Betty Crocker's line of Complete Meals is representative of the category. The line includes chicken and buttermilk biscuits, lasagna and meat sauce, and ham and au gratin potatoes, among other meals.

The kits, which are "shelf stable" and are enclosed in a paperboard box, contain two cans of Progresso meat and vegetables in sauce; a pouch of biscuits, pasta, or potatoes; and seasoning packets.

Preparation requires mixing the meat, vegetables, and sauce with the seasoning, and spreading the separate biscuits on top. Skillet-ready pasta-and-meat meals, sold frozen in bags, offer even easier preparation - but may reduce the process a little too much.

Superfluous labor may seem out of place in a culture that prizes convenience. But food manufacturers have been designing their products similarly for more than 50 years.

"Every era has had its version of this sort of story," says Ms. Haber.
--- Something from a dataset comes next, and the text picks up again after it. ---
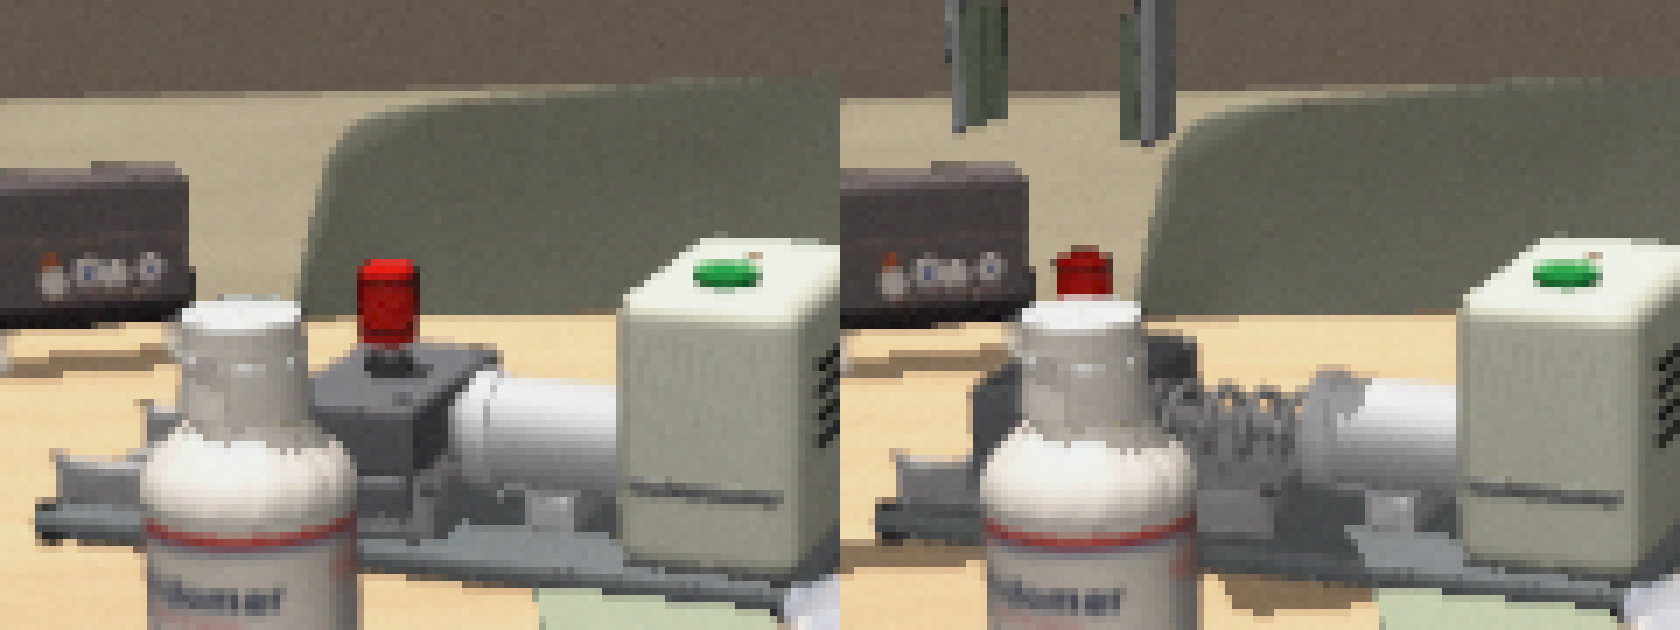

In the 1950s, for example, the first cake mixes available in supermarkets just required women to add water, mix, and pop the cake in the oven. Manufacturers soon realized that women felt the recipe did not allow them to participate enough in the baking, so they left eggs out of the mix.
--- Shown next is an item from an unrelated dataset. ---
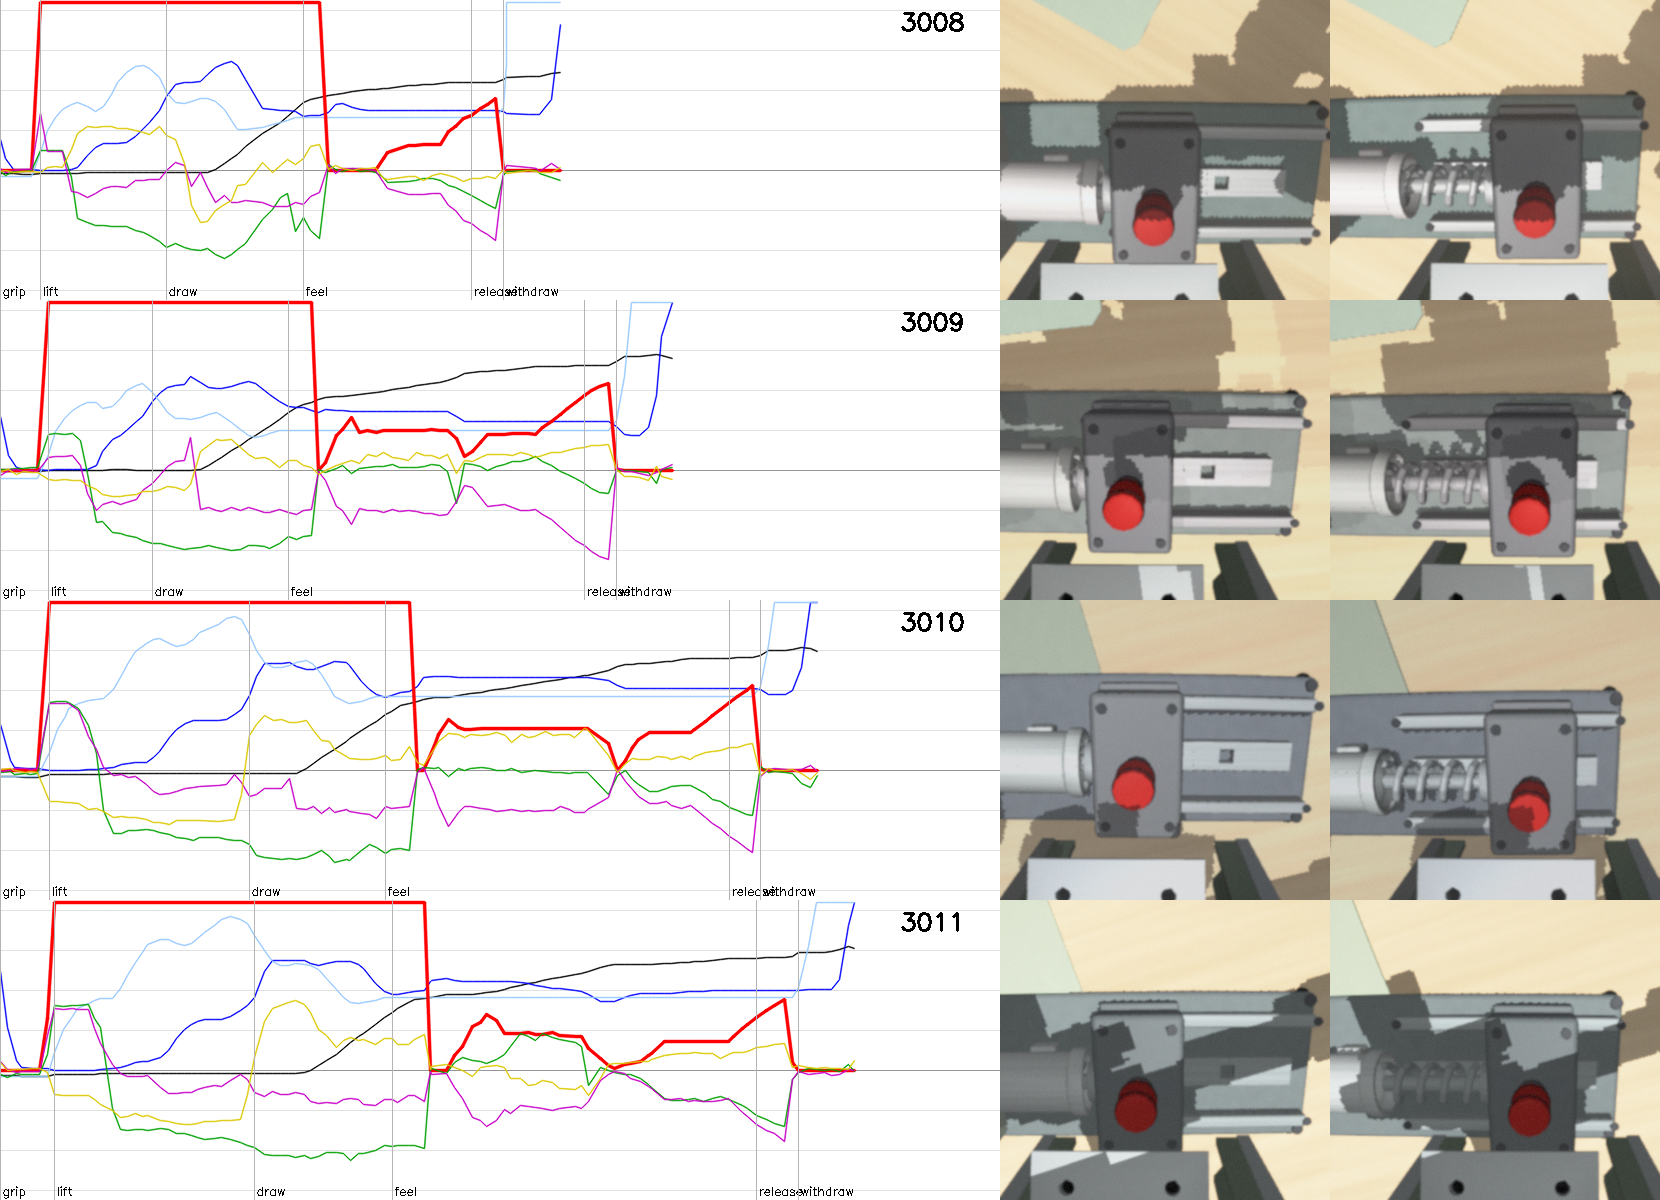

In the 1980s, microwave manufacturers published several series of cookbooks intended to promote the device as a quick way to cook quality food.

But Americans never adopted it as a primary tool for cooking, says Haber, partly because of their impression that it wasn't as legitimate as oven-based cooking.

"Women's responsibility has continually been an issue, and some solutions are more successful than others in answering this dilemma," says Haber.

But meal manufacturers are finding new ways to make low-maintenance cooking more palatable.

New flexible cans and pouches better absorb heat, cooking the food inside more evenly.

Packaging experts have also found ways to make cans and plastic packages that do not alter the taste of subtly seasoned foods. (Credit such advances, in large part, to the trickle-down of military technology.)

"Five years ago, it was less possible to get such extremely sensitive food products into these packages," says Ben Miyares, a spokesman for the Packaging Machinery Manufacturers Institute.

Despite the leaps in technology, experts say Americans will probably never abandon traditional forms of cooking altogether. But buying fresh ingredients and cooking several dishes in one meal might become more of a leisure exercise - perhaps something to save for the weekend.

"The desire to have 'involvement' will especially occur when cooking becomes recreational," says Mr. Balzer.